The echo of Lars Norén’s major social panoramas from the 1990s, like The Clinic, En Sorts Hades, and Personkrets 3.1, resonates throughout 3.31.93. But while back then the outcasts, the homeless, the invalid raised their voices, the characters in Norén’s latest play are not linked by any common social denominator or diagnosis. Their losses and their pain are private and yet universal: 25 people from all walks of life are trying to get a grip on their lives, and mostly fail at this. There is a young couple that has lost their child immediately after birth. There is a woman who takes care of her paraplegic husband and enters into a brief and painful, as well as shameful relationship with his father. An elderly couple has to take their grown-up son back into their home. A man is waiting for the train in order to throw himself in front of it.

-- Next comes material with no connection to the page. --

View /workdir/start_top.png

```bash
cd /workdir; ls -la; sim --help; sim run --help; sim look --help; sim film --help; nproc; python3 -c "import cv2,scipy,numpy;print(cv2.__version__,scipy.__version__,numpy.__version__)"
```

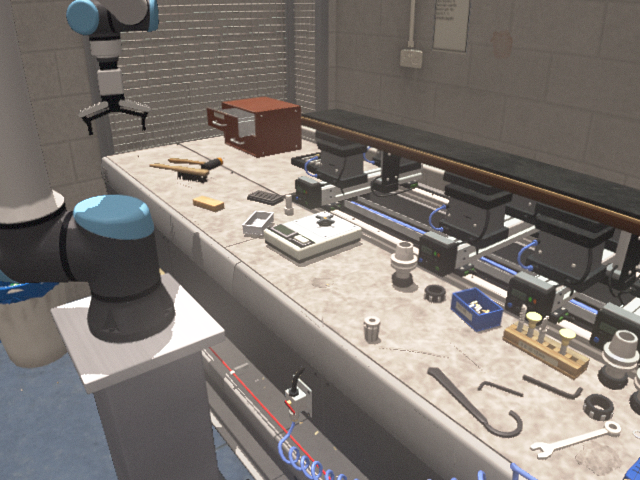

A wife, whose husband does not come home from work … 25 people, whose connection will be gradually revealed and who are held together by a tenuous balance between longing and hope. 3.31.93. is a great accomplishment, a mournful oratory of futility and courage.

World premiere
23.08.2013 Stockholm Stadsteatern (Director: Sofia Jupither)

Translations
German (Translator: Maja Zade)
German language premiere 12.11.2015 Schauspiel Köln (Director: Moritz Sostmann)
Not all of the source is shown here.